The centile of a standardized survival function is obtained by solving the following equation for t.
\[ E\left(S(t | X=x,Z\right) = \alpha \]
This is done through root finding (using Brent’s root finder) by solving,
\[ \frac{1}{N}\sum_{i=1}^N {S(t | X=x,Z)} - \alpha = 0 \]
Variances can be obtained using M-estimation .
Example
I use a colon cancer example. I first load and stset the data
. use https://www.pclambert.net/data/colon if stage!=0, clear
(Colon carcinoma, diagnosed 1975-94, follow-up to 1995)
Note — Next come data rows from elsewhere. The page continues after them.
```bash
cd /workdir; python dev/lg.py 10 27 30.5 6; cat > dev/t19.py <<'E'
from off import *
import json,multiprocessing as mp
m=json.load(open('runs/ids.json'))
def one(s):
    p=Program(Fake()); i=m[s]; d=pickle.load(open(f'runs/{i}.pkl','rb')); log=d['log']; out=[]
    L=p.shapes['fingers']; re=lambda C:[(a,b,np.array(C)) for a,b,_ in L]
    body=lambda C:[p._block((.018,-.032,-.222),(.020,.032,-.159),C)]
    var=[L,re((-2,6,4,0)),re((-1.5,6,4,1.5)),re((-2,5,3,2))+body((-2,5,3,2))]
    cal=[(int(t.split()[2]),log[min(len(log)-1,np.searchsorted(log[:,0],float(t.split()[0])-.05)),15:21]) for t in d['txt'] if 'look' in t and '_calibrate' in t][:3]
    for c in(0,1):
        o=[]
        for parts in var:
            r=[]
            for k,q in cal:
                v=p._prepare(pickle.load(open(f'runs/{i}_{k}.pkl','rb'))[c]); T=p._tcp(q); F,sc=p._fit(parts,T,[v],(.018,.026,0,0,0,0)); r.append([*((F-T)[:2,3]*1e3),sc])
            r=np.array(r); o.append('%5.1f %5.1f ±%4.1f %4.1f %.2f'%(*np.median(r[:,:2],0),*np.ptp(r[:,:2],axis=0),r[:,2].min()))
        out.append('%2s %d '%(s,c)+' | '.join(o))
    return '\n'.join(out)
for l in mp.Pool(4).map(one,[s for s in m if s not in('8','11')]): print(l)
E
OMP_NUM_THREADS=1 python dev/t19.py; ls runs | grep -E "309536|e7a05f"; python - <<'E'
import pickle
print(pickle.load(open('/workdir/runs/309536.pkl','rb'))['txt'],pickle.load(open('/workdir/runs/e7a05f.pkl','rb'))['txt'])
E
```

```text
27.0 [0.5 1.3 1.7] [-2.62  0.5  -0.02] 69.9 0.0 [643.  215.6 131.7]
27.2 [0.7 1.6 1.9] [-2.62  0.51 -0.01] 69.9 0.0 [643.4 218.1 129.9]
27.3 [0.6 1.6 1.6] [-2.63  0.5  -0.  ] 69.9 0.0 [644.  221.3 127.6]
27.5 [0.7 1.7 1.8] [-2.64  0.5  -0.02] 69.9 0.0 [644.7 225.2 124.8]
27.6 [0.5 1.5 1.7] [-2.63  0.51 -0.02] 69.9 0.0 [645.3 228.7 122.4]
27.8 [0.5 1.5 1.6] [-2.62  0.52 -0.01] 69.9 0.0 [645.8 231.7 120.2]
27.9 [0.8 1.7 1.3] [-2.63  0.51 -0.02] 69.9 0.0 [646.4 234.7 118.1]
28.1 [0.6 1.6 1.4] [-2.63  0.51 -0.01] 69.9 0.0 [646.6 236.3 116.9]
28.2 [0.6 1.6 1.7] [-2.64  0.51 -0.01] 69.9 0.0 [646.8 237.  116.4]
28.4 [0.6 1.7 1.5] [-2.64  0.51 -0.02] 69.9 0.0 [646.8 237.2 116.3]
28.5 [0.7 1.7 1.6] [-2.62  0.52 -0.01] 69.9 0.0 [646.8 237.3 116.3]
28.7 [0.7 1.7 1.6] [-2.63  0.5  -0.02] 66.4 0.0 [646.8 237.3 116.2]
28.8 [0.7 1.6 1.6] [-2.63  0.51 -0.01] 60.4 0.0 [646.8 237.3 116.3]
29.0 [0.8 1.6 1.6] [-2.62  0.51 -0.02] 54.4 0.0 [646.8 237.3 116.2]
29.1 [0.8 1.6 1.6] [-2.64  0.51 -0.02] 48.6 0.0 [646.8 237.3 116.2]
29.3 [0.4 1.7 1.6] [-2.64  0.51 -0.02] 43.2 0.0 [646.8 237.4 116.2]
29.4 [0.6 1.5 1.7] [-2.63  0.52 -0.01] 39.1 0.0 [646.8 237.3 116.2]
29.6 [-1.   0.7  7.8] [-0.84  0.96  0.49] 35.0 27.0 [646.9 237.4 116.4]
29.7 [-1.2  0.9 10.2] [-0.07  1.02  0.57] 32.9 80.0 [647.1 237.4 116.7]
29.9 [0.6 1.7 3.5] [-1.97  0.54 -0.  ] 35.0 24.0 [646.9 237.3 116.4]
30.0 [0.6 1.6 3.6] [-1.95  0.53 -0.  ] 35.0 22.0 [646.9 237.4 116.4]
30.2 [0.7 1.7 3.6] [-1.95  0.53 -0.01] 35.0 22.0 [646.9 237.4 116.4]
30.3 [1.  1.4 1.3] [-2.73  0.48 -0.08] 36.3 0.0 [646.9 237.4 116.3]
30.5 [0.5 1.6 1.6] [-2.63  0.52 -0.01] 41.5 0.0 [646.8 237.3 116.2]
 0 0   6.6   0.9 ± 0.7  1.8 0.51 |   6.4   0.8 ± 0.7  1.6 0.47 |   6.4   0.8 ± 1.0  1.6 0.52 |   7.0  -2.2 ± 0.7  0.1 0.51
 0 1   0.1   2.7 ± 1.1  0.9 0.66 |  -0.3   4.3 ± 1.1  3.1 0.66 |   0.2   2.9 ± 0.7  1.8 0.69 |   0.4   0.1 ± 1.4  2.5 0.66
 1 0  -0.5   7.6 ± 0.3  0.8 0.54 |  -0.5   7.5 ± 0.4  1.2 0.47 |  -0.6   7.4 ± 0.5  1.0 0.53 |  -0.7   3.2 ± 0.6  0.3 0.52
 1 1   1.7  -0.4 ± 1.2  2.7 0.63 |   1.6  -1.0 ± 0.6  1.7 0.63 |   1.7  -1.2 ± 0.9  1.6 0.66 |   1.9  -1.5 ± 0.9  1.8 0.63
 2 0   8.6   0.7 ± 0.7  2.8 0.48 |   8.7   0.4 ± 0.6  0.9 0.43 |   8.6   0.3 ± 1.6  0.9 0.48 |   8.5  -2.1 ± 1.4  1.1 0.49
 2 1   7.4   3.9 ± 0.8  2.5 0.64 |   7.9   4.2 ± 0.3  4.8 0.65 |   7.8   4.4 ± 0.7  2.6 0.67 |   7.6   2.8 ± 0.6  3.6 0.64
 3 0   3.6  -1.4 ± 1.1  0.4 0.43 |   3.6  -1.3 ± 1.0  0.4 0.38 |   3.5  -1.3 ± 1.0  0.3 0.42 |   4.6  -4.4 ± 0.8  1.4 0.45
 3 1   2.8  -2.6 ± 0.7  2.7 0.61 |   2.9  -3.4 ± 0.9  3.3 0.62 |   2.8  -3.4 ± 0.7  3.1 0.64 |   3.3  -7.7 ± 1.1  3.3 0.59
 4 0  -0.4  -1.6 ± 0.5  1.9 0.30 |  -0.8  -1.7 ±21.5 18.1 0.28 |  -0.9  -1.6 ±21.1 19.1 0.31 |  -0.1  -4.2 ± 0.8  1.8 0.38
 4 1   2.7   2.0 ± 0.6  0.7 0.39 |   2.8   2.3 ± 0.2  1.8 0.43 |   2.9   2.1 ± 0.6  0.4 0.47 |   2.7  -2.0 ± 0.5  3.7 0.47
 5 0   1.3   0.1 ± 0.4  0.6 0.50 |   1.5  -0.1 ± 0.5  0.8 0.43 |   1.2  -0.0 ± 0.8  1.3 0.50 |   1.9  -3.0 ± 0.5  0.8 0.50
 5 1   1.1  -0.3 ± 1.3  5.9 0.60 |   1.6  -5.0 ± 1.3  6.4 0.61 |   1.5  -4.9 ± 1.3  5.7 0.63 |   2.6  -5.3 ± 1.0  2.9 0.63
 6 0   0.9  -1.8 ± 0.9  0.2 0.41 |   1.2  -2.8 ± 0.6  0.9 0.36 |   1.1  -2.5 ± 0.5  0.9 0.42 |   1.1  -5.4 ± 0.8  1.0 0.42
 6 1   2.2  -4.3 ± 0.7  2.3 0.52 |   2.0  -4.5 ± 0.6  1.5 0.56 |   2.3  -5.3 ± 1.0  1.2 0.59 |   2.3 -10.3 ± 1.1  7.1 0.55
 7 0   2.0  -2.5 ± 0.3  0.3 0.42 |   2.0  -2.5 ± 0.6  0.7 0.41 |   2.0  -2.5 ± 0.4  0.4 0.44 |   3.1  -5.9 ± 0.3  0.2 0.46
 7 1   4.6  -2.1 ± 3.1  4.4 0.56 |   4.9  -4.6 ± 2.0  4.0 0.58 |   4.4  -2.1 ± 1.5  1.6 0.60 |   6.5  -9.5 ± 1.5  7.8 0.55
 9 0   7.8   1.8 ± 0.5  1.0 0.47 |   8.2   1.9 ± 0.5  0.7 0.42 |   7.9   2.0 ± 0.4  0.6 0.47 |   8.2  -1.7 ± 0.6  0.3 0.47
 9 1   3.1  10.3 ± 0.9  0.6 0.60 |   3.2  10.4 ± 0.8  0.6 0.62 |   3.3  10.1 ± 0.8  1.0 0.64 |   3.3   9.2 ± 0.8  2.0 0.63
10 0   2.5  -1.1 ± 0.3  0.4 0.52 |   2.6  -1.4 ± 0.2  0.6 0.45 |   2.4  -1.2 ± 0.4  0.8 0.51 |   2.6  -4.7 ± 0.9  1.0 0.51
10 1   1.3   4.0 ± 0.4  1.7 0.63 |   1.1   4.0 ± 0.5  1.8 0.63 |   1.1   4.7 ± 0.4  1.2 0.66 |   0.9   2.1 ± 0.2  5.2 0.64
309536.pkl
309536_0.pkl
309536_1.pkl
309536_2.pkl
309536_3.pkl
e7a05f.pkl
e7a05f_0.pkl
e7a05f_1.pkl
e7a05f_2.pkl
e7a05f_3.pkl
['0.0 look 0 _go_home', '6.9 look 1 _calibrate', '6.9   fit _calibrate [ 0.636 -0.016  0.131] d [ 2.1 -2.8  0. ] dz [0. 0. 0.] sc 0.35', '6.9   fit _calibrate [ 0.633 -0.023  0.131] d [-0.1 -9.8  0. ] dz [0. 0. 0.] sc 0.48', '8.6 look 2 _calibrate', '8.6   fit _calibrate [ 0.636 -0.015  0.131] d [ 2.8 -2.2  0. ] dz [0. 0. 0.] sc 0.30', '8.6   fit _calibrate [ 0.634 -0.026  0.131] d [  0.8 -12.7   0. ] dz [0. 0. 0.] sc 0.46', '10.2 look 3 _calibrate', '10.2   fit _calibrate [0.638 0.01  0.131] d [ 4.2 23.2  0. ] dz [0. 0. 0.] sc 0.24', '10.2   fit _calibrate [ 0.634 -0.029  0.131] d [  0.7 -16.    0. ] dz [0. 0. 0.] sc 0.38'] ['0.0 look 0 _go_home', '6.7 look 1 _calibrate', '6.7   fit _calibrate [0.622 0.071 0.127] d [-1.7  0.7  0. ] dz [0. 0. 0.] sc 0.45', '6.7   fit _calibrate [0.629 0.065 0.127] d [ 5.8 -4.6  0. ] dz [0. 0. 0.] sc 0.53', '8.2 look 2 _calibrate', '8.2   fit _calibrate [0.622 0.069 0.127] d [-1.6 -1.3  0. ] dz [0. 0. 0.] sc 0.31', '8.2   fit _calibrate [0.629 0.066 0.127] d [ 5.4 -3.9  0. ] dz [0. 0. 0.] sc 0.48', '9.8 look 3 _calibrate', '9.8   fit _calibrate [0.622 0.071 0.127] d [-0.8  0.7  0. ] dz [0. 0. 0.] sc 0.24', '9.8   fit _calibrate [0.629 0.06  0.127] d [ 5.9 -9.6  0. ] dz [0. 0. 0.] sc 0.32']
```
. stset surv_mm, f(status=1,2) scale(12) exit(time 120)
Survival-time data settings
Failure event: status==1 2
Observed time interval: (0, surv_mm]
Exit on or before: time 120
Time for analysis: time/12
--------------------------------------------------------------------------
13,208 total observations
0 exclusions
--------------------------------------------------------------------------
13,208 observations remaining, representing
8,866 failures in single-record/single-failure data
43,950.667 total analysis time at risk and under observation
At risk from t = 0
Earliest observed entry t = 0
Last observed exit t = 10I drop those with missing stage information (stage == 0). I am investigating all cause survival (status=1,2).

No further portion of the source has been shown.